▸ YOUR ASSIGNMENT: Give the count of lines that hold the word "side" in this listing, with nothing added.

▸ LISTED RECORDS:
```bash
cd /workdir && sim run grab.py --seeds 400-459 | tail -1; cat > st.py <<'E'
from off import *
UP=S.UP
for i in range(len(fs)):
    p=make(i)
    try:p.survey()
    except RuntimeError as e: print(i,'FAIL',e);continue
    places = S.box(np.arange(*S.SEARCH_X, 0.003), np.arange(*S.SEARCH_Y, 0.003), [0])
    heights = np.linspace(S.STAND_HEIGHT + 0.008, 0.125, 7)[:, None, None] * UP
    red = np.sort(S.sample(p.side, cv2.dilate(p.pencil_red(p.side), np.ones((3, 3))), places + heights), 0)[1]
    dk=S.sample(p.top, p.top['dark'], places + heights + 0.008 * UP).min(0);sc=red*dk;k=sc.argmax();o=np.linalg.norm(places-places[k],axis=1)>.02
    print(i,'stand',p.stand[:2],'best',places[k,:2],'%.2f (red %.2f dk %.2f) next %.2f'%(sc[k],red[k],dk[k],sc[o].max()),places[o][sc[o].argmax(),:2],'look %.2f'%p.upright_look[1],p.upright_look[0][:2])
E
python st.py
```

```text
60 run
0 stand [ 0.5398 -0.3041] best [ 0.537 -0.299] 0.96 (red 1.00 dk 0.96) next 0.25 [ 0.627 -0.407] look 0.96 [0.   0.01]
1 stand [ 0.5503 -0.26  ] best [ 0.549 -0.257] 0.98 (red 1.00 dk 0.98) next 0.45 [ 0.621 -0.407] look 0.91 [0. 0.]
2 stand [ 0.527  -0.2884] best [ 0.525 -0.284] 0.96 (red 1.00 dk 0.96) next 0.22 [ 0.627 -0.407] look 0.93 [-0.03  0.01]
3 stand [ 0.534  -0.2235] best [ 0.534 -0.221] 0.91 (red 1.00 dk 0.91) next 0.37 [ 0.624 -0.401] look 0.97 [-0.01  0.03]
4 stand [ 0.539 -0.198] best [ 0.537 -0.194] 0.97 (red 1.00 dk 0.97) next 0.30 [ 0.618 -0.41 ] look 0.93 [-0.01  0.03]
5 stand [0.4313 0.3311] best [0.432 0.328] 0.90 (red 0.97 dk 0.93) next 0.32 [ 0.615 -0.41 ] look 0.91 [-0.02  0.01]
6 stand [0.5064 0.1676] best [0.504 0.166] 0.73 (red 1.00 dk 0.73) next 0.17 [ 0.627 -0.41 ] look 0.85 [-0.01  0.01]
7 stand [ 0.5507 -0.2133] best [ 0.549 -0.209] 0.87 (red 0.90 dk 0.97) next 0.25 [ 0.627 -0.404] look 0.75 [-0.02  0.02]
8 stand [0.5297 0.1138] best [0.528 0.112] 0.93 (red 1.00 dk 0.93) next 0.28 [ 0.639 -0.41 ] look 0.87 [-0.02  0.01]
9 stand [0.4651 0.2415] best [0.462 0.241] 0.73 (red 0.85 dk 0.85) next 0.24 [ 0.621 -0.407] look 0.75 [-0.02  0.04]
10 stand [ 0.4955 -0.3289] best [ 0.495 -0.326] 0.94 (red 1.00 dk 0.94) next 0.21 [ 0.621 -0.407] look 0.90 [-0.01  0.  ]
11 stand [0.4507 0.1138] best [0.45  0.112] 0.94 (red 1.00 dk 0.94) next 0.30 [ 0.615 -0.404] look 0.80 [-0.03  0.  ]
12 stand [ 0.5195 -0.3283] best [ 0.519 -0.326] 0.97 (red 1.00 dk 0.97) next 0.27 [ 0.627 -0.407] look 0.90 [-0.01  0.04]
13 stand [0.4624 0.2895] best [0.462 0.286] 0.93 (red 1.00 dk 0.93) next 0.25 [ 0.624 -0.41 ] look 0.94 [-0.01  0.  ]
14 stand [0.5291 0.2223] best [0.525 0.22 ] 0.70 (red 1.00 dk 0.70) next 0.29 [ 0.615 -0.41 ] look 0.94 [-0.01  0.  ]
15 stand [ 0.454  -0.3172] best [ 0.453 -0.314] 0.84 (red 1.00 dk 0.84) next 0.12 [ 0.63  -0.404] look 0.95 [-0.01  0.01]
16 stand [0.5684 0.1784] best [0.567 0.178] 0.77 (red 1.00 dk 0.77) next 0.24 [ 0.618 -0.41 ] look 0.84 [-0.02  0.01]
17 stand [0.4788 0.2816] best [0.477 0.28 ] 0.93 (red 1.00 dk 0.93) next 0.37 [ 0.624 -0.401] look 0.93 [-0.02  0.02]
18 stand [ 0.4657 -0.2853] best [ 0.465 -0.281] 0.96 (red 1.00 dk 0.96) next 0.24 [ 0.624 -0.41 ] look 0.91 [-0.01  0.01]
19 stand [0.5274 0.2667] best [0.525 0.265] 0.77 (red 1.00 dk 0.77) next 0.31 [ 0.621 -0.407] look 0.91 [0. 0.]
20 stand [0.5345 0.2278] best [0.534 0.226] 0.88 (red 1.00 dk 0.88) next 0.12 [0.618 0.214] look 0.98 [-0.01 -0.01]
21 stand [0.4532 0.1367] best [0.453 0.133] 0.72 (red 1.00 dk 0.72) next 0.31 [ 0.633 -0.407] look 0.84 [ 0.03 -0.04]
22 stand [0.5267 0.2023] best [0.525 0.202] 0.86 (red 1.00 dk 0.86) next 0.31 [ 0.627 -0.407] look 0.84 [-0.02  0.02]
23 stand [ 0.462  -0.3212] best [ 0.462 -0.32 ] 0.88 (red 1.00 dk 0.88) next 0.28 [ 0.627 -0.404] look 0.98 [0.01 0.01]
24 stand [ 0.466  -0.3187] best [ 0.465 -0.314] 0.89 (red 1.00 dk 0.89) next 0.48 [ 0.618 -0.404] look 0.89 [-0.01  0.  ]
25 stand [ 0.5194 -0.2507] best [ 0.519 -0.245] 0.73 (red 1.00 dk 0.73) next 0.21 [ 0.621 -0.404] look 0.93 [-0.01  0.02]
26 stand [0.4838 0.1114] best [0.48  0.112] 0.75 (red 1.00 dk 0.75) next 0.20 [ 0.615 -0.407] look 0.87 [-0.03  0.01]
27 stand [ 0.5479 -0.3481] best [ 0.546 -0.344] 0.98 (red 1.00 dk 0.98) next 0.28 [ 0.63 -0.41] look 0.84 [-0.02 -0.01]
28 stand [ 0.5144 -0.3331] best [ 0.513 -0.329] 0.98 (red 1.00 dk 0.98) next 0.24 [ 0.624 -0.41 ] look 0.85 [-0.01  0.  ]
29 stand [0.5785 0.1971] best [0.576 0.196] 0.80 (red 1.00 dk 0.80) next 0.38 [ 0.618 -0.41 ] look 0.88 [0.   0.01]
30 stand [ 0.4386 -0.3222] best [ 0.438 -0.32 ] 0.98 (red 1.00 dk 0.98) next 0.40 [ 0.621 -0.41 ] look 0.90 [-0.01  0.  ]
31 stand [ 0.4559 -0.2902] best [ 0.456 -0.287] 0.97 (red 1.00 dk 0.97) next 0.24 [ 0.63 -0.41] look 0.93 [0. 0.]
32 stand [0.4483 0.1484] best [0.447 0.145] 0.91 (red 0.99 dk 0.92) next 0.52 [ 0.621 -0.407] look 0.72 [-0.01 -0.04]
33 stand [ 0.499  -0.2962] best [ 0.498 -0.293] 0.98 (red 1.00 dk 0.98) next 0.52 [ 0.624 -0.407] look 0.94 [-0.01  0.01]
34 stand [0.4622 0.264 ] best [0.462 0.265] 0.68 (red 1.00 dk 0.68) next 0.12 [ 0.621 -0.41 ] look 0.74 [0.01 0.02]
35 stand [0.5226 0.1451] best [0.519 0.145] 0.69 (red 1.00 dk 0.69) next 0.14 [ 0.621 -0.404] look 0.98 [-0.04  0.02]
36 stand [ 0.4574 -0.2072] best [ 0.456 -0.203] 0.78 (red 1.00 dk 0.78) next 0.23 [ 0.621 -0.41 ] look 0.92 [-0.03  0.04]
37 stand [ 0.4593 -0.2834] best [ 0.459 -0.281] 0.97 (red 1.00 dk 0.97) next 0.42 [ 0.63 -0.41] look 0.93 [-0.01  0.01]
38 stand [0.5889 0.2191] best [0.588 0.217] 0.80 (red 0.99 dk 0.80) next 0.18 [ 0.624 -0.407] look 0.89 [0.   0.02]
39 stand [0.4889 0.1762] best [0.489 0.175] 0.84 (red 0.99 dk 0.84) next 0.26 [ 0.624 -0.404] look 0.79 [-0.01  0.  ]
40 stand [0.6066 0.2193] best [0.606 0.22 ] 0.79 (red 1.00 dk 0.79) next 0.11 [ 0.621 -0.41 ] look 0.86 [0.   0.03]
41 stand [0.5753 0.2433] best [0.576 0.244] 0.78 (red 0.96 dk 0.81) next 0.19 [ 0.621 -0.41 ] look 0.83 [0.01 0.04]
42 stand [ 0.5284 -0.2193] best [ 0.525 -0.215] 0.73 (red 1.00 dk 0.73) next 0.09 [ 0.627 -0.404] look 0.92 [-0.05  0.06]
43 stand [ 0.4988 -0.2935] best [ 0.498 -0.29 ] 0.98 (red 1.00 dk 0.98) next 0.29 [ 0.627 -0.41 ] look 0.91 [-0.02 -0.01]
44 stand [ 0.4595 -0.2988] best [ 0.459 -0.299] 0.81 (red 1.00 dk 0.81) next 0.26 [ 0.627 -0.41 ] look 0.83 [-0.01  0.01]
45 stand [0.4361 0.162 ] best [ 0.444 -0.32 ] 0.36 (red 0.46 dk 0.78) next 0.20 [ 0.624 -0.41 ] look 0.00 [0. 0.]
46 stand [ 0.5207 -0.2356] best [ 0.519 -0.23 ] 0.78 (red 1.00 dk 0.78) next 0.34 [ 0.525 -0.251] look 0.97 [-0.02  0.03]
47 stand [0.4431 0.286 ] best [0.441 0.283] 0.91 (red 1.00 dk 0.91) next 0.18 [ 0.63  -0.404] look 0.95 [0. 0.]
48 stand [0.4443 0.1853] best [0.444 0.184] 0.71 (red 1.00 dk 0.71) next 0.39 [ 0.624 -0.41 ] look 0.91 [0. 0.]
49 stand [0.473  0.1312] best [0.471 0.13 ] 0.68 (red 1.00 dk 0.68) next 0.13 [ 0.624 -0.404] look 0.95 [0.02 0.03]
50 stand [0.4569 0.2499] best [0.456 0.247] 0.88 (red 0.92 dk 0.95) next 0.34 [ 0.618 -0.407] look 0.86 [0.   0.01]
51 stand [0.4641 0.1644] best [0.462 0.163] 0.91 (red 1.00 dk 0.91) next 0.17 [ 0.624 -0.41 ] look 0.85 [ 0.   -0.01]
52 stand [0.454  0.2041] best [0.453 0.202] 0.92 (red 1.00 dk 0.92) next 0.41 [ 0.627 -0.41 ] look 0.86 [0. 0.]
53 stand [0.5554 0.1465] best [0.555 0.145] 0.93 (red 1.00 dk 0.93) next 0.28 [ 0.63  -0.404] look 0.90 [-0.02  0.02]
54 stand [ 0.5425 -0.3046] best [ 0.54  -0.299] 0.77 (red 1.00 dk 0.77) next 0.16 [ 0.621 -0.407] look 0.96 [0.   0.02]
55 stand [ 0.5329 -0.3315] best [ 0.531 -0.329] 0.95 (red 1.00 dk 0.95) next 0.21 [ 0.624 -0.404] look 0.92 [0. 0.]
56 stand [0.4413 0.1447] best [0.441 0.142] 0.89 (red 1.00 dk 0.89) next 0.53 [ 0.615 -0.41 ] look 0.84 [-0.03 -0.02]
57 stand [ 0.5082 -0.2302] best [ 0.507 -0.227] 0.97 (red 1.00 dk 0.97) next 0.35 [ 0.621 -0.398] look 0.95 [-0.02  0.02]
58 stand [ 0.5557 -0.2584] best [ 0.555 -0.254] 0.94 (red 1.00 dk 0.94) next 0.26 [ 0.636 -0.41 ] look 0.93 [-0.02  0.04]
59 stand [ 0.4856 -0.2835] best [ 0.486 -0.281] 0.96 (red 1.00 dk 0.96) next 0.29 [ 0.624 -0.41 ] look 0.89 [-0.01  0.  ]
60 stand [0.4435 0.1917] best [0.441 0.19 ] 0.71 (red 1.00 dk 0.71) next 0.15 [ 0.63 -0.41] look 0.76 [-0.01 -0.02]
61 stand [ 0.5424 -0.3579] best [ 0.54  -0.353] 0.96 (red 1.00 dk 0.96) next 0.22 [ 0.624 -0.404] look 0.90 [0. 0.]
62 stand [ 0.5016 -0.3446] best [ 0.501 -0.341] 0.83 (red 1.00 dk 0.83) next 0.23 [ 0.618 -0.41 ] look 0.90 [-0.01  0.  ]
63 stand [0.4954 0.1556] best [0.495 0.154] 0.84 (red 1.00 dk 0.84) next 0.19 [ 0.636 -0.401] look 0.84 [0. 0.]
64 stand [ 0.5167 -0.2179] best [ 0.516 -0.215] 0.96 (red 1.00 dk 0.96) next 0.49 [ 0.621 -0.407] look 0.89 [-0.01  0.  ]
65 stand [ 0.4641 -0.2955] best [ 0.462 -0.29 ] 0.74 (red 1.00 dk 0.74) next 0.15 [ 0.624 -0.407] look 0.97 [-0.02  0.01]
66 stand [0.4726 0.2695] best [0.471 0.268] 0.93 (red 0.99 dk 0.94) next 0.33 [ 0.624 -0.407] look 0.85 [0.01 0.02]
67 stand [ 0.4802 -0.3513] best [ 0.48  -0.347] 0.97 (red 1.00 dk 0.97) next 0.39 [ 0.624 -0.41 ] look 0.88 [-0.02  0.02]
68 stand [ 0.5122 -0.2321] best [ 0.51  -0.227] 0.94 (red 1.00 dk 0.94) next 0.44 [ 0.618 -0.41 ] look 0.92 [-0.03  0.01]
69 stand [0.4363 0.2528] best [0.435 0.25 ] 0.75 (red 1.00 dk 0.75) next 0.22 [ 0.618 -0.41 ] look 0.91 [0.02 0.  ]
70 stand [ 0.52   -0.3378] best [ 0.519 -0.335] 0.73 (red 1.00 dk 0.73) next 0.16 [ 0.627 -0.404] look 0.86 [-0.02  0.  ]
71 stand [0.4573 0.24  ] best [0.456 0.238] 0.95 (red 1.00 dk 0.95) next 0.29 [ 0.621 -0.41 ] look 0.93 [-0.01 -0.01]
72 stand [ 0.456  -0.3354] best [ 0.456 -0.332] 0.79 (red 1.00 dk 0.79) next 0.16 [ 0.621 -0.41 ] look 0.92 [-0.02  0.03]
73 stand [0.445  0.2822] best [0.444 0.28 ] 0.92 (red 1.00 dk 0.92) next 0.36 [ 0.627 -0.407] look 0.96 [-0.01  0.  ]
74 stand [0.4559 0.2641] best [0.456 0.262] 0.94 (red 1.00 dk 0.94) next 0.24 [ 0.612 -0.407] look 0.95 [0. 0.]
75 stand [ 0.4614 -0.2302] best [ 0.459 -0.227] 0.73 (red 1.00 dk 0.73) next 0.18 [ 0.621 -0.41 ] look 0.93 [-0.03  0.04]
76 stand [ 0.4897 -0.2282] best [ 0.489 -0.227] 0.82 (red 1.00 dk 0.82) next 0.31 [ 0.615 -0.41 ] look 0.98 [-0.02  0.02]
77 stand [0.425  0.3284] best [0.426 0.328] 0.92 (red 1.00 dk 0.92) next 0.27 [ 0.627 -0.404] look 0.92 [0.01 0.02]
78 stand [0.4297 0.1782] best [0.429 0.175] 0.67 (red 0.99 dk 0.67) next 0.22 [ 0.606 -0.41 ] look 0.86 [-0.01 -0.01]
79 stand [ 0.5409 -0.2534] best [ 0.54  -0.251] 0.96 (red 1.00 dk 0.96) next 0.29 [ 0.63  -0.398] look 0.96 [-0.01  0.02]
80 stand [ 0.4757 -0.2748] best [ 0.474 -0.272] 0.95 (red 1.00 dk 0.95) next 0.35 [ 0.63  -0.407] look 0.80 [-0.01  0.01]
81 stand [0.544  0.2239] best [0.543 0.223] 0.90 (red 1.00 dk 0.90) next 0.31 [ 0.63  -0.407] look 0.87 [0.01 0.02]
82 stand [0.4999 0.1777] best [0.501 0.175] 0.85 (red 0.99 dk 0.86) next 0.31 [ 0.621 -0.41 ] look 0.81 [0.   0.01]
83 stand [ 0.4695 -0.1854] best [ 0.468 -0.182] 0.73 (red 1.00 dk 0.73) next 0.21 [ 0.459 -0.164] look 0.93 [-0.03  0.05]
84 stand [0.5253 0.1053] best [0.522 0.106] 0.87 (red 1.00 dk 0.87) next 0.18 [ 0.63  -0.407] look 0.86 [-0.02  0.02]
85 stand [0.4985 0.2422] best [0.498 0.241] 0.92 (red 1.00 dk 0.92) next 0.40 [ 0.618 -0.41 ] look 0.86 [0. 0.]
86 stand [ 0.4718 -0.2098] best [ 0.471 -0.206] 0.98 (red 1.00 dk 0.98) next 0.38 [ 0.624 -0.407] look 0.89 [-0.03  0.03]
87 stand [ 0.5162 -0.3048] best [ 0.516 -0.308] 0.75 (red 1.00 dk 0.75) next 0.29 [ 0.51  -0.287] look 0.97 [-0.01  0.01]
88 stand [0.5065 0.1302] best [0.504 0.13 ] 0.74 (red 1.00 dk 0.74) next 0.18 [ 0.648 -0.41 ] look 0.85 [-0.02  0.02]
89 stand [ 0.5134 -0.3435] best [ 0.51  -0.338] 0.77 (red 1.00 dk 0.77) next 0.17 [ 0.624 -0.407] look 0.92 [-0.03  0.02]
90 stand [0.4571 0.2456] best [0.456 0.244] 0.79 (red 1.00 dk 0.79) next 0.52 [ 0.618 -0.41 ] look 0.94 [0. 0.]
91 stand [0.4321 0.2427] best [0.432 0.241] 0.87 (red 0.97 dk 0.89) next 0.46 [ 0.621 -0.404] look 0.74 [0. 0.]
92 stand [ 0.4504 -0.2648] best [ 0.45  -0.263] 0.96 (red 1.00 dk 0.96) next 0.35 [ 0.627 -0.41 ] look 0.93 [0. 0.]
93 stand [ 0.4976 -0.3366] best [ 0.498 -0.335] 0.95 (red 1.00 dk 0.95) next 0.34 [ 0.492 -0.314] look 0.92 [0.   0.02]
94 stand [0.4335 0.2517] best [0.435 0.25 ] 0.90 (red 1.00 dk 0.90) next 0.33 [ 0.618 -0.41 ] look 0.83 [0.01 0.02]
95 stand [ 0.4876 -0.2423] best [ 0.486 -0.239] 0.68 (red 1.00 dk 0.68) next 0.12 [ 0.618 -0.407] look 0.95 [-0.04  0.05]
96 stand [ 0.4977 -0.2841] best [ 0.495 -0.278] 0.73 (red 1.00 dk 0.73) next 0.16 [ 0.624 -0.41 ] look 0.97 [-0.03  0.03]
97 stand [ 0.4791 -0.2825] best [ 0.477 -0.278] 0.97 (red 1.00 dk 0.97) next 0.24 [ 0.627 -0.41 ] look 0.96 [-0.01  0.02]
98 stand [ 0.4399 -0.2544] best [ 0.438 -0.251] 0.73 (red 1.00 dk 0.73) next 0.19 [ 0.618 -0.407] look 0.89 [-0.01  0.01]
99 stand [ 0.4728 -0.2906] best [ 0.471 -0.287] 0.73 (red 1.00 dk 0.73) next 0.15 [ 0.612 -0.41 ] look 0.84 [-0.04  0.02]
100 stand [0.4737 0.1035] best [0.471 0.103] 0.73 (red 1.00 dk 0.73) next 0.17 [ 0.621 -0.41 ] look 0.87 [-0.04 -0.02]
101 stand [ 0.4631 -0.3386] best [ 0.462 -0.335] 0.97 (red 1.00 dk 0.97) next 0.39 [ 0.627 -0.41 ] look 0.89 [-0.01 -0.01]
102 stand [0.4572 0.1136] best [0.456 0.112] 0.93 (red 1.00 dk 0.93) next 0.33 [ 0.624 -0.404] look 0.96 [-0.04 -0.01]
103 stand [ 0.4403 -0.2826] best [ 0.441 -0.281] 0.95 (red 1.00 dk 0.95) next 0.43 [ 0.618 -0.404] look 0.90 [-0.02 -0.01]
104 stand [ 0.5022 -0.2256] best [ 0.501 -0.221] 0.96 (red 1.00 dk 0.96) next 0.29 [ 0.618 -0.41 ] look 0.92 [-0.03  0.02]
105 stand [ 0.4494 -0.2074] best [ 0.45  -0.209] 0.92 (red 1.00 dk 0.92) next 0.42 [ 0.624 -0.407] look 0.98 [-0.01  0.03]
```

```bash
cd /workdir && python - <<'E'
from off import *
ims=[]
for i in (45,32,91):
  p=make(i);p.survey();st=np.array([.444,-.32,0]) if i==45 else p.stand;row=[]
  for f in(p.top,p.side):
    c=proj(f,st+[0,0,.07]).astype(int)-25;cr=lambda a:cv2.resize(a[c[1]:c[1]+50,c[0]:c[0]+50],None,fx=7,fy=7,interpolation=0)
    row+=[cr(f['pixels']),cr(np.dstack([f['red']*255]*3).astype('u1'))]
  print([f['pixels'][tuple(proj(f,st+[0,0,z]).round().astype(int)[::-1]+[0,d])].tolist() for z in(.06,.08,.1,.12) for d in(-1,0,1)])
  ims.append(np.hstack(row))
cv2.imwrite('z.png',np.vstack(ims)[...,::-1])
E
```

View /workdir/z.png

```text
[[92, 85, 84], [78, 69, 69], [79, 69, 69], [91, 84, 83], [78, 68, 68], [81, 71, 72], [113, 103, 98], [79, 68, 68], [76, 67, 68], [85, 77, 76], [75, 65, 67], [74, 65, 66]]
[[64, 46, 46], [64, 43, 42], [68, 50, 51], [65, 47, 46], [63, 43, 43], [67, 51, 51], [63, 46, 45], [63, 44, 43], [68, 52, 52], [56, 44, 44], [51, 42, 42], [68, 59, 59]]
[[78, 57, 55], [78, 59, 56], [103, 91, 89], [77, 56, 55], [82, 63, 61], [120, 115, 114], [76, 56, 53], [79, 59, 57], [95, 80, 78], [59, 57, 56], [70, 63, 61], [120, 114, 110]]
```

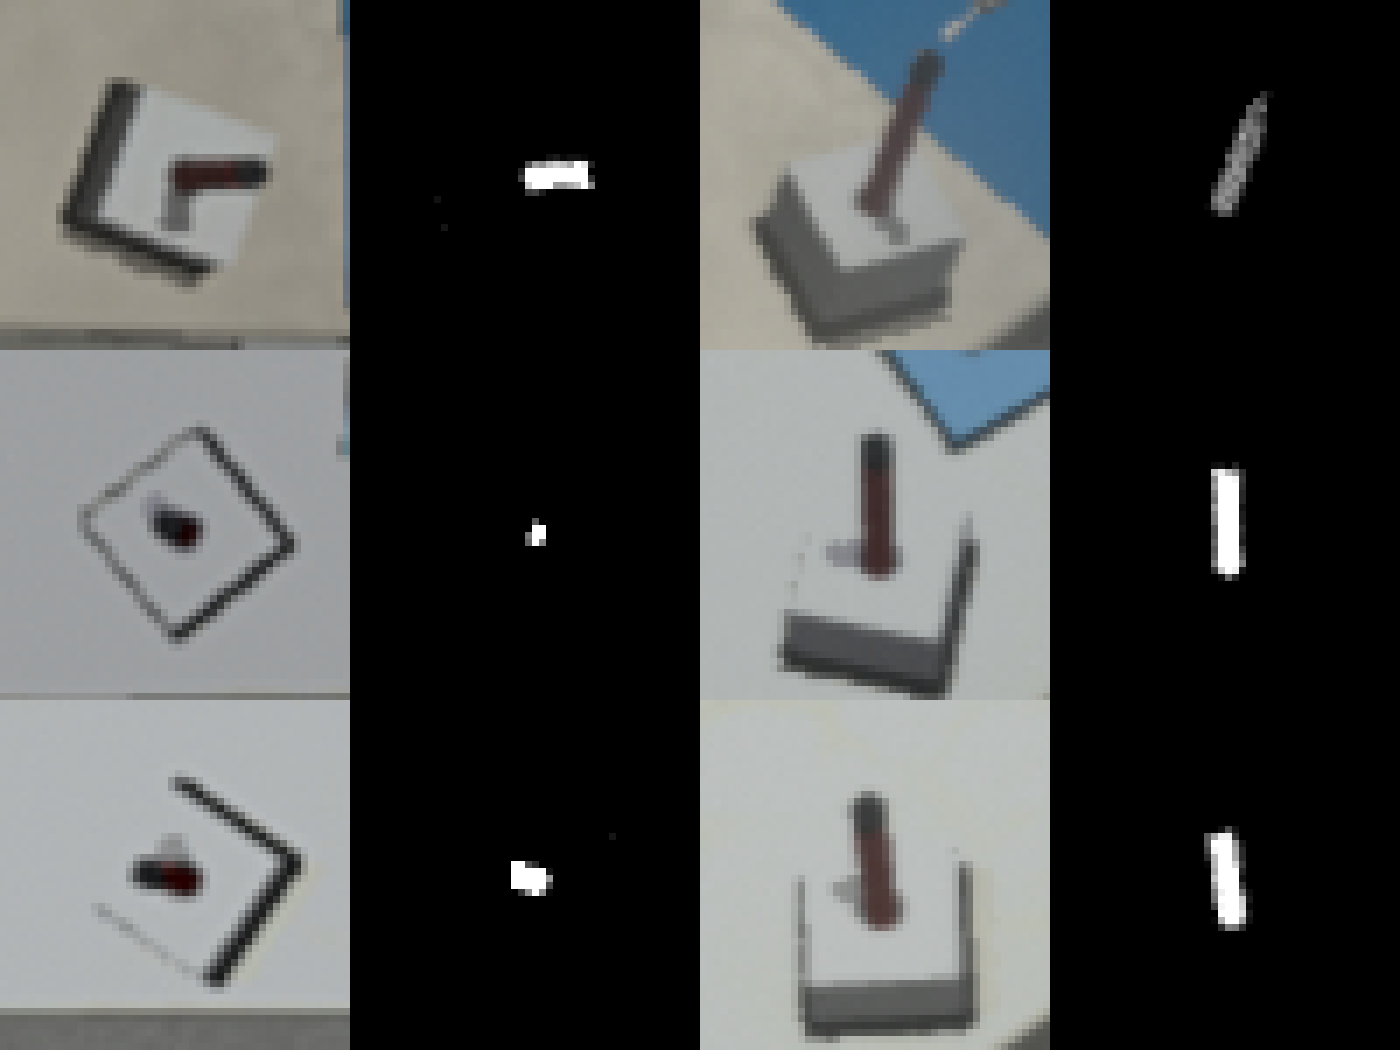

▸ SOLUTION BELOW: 2